My two passengers were a punkish yuppie couple in their thirties. I picked them up at a combination sushi restaurant wine bar near Union Square. They wore dark clothing and maybe worked in the media. Perhaps they liked Radiohead and Mike Leigh films. They were the type of people I sometimes envied.

They wanted to go to the Mission so I drove down Ellis away from the expensively safe Union Square to the 'loin where the ghost of Dashiell Hammett's Continental Op detective eternally shoots out the kneecaps of murderous thugs. At the corner of Ellis and Jones six police rollers with cops inside of them looked bored with the gentrification process and sat idly in their Ford Interceptors.

"What's going on with all those cops?" the girl asked me.

"Maybe a woman was breast feeding in public," I said.

In the Tenderloin, when the light is right, you can feel the spirits of long ago Prohibition flappers lit on coke and opium and race music and all things jazz modern.

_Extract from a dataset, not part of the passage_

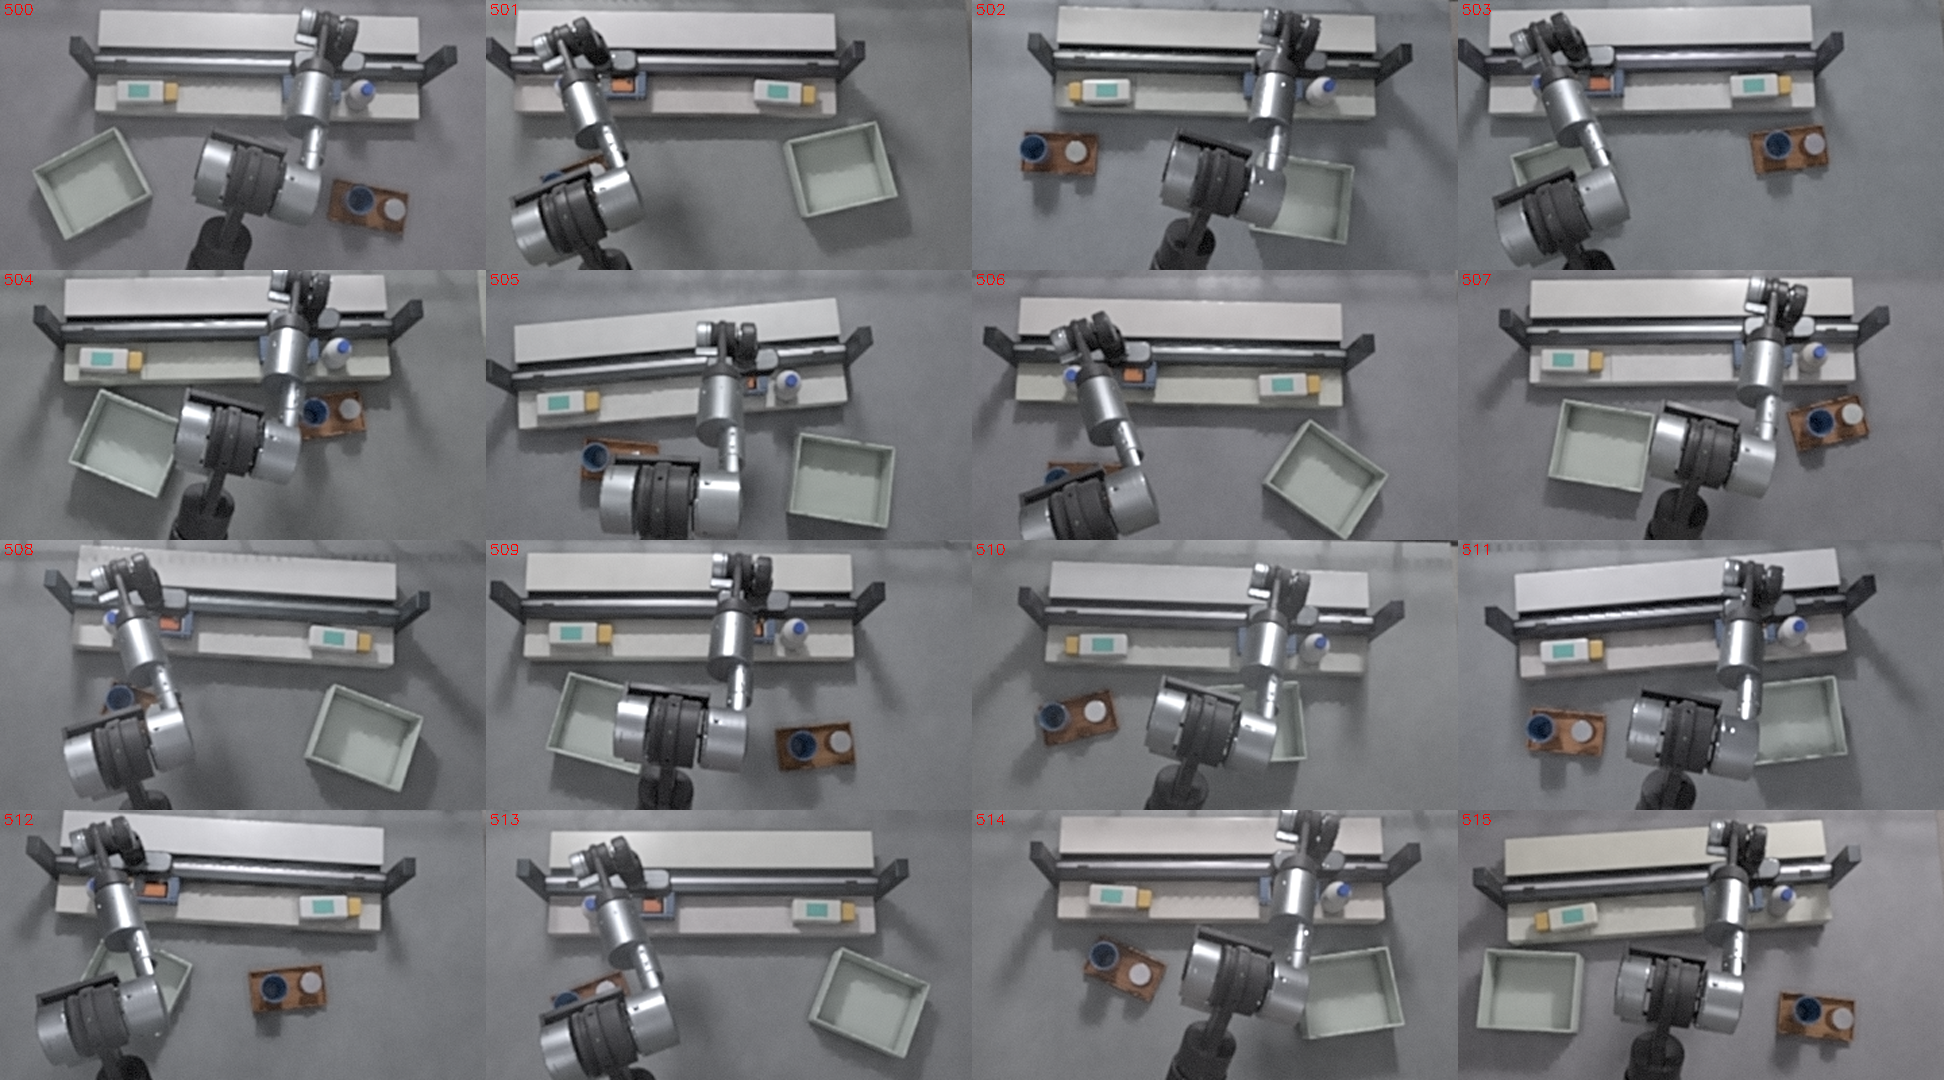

Then the light will change and all you see are cracked out prostitutes, discarded humans, pimps, lonely looking old people, peeling lead paint, competitive rats and the odd posse of sexy club girls who made the wrong turn. There are also, and this is not so obvious to the outsider, plenty of people there who are proud to call the place their home and some of these are right as rain.

I could tell by looking at the clip the kid had rammed into his gun that he could have killed me, my passengers and the kid behind us and had some change left over. The girl in front of the liquor store kept screaming. She was obviously not a smoker. The American Lung Association could have recruited her as a role model. Finally the light changed and the kid with the gun disappeared and so did the kid he had been chasing. The girl screaming in the door of the liquor store stopped. No one died. The assassin was a conscientious young killer: he wasn't going to cap civilians. I made a left onto Hyde and saw him running downhill parallel to us stashing his gun back into his waistband.

It seemed like the responsible thing to do to dial 911 even if it's something I hate doing and won't do unless somebody looks like they're going to die. I rang it up on my cell phone: Metro PCS -- the service that doesn't run credit checks. By the time I reached Market Street I got a prerecorded message.

"Su llamar is muy importante. Si necessita ayudar presa uno, por favor. Para ingles presa dos." I pressed two and waited. My passengers were quiet. Occasionally we would say something meaningless to each other. An instrumental Madonna song played on the emergency dispatch line.

By the time we reached 24th and Portrero, about ten minutes later, I got through to the 911 dispatcher on my cell phone and she asked me if I wanted to talk to the police.

"Aren't you the police?"

"No, I'm just the dispatcher for the highway patrol."

"Is this an emergency?"

"Well I guess. Some kid's running around Ellis and Hyde with a machine gun, and he looks like he wants to put this other kid in the ground. Maybe he will before the night is over. He aimed his gun right at me and my passengers."

"Are you still there?"

"I'm talking to you,"

"I mean are you at Ellis and Hyde?"

"It didn't seem prudent to hang out."

"Do you want to talk to the police, it will take a minute to get through."

I've been told by my nephew who is a surgeon at Walter Reed that when you are shot by a AK-47 or similar such automatic firearm it's a role of the dice which of your body systems gets taken out but usually it's a whole system, like you're entire respiratory system, or your nervous system, or your physical mobility period.

In other words, I'd have bled to death by then.

"Nevermind," I said.

I let my fares out. We didn't say anything and I drove off. I had about seven more fares that night.